Three weeks ago Dave and I came home from a rare day out to find a tiny bobtail kitten on our doorstep. After wolfing down the entire contents of Monty's foodbowl, I tried following the advice of the local pound and attempted to drop her off at a vet's. Of course, they couldn't take her, and it being 5.30 in the evening, the shelters had closed. I took her back home where she made herself cosy on the couch, did kitty things in Monty's litter box without any prompting or accidents, and at night, jumped daintily onto our bed and fell asleep between us. By the next afternoon, she'd been checked over for a microchip (not surprising she hadn't one given how dirty and starving she'd been), given a bath, and, little guts swollen like a barrel and spotted fur aglow, claimed as ours. We called her Willow- her tabby colourings gave her a shimmery look in the light when she bounded along like a miniature bear, but her paw-pads were a smoky black, as if she'd trod in willow charcoal.

Monty, quite naturally, had his wee nose out of joint for the few days following the arrival of this interloper, and spent his waking hours chasing her like a common dog, obsessing over her tiny twitchy tail. By the weekend, Dave and I would wake up to find them sound asleep on the leather office chair, each a rounded ball of fluff and spots. Monty was a complete gentleman, and sat aside patiently whenever Willow decided she wanted to scoff her face at the foodbowl. I even caught him giving her a little kitty kiss.

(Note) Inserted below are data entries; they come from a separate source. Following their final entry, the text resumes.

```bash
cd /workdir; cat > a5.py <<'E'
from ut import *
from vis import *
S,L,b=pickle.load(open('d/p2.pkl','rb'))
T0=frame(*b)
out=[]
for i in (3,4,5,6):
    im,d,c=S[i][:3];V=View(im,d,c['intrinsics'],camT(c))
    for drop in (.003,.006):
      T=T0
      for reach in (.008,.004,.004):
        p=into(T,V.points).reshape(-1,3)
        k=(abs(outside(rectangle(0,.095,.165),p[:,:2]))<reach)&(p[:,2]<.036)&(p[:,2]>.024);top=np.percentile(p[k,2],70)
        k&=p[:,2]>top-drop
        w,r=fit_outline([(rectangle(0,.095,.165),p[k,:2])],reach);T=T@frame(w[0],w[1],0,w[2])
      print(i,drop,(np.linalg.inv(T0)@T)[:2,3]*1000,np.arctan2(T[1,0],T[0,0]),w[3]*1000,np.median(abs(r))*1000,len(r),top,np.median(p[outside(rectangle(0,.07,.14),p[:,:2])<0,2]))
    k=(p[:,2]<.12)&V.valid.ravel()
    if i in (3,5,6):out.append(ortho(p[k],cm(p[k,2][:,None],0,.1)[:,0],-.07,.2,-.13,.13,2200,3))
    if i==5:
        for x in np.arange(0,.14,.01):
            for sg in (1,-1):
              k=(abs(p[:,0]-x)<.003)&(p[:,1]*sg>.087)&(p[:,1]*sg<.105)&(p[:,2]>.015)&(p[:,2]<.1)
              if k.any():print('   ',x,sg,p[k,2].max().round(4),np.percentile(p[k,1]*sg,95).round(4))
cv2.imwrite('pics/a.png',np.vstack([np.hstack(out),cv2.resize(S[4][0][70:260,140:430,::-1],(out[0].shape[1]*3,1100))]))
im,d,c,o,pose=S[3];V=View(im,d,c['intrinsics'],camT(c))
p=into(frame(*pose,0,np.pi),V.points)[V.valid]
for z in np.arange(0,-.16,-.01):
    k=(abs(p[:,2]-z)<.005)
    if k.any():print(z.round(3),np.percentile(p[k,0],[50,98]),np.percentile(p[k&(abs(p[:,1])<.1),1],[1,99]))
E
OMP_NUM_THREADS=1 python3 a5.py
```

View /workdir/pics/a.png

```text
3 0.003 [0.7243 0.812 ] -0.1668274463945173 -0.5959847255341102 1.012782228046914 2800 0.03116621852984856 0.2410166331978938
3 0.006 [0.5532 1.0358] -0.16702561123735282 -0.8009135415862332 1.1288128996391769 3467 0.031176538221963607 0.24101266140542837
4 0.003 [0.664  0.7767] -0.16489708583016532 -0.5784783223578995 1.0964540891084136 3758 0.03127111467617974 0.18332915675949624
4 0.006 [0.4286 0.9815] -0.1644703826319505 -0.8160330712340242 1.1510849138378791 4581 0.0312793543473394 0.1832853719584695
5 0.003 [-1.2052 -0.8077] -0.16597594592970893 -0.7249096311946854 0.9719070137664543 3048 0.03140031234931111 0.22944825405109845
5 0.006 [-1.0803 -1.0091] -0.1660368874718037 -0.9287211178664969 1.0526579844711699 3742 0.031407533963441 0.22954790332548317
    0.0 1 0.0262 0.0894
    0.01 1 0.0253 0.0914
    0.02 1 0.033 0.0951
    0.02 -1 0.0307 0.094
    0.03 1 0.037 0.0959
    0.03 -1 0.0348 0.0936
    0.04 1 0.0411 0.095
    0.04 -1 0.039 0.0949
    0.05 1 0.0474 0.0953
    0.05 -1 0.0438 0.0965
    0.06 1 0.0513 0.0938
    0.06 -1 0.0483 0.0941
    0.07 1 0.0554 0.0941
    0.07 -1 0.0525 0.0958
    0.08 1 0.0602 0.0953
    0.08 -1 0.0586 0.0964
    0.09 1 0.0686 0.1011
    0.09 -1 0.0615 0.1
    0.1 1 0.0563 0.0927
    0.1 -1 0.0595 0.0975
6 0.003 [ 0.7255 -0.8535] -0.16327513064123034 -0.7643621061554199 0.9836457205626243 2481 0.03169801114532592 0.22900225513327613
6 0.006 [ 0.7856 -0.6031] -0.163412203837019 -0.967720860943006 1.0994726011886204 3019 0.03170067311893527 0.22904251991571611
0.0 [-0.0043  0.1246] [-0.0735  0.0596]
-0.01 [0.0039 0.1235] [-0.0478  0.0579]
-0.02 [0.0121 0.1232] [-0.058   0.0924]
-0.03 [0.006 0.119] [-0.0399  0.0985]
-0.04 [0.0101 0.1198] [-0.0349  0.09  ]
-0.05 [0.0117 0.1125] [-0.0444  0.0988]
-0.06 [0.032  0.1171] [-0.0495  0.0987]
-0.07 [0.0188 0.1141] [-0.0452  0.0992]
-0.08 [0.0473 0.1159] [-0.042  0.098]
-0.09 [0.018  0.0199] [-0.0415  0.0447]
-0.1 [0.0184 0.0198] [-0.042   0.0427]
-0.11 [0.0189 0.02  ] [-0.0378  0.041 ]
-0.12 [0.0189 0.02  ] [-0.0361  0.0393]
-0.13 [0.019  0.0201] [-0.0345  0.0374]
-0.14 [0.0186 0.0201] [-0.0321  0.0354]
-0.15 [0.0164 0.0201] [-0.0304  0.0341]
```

And then Monty got really sick. After two trips to the vet and two relapses of listlessness and a complete disinterest in food or anything else, we knew our bouncy kitten wasn't right. More tests and another x-ray showed he had both FIV and inflamed kidneys. We visited him at the vet's for most of last week, to try to tempt him with his favourite snack of sausages, to brush his lovely fur and tell him how much we loved him. Mostly we just cried.

The vet told me on Monday morning that Monty had passed away. We'd been looking forward to the day, partly because he'd been booked in for an ultrasound at another clinic, and he always loved car rides. Mostly we just wanted to spend as much time with him as we could. He was seven months old. The vet told us he'd very likely contracted the FIV from his mother, which is pretty rare. Fully-blown FIV, like human AIDS, doesn't really make itself known until the cats are quite a bit older. We would never have known, and we're so thankful we didn't. The kidney failure was just one of those things- rare, but not unheard of.

Our little Monty had the very best five months with us, and we with him. It's so hard losing a pet, and harder still to explain to people without them why you feel like part of your world has ended. I grew up as an only child, but was always surrounded by cats. I told them my secrets. They snuggled especially close when I was sick or sad. They were always there, quiet company to fill a room and my heart.

Goodbye Monty.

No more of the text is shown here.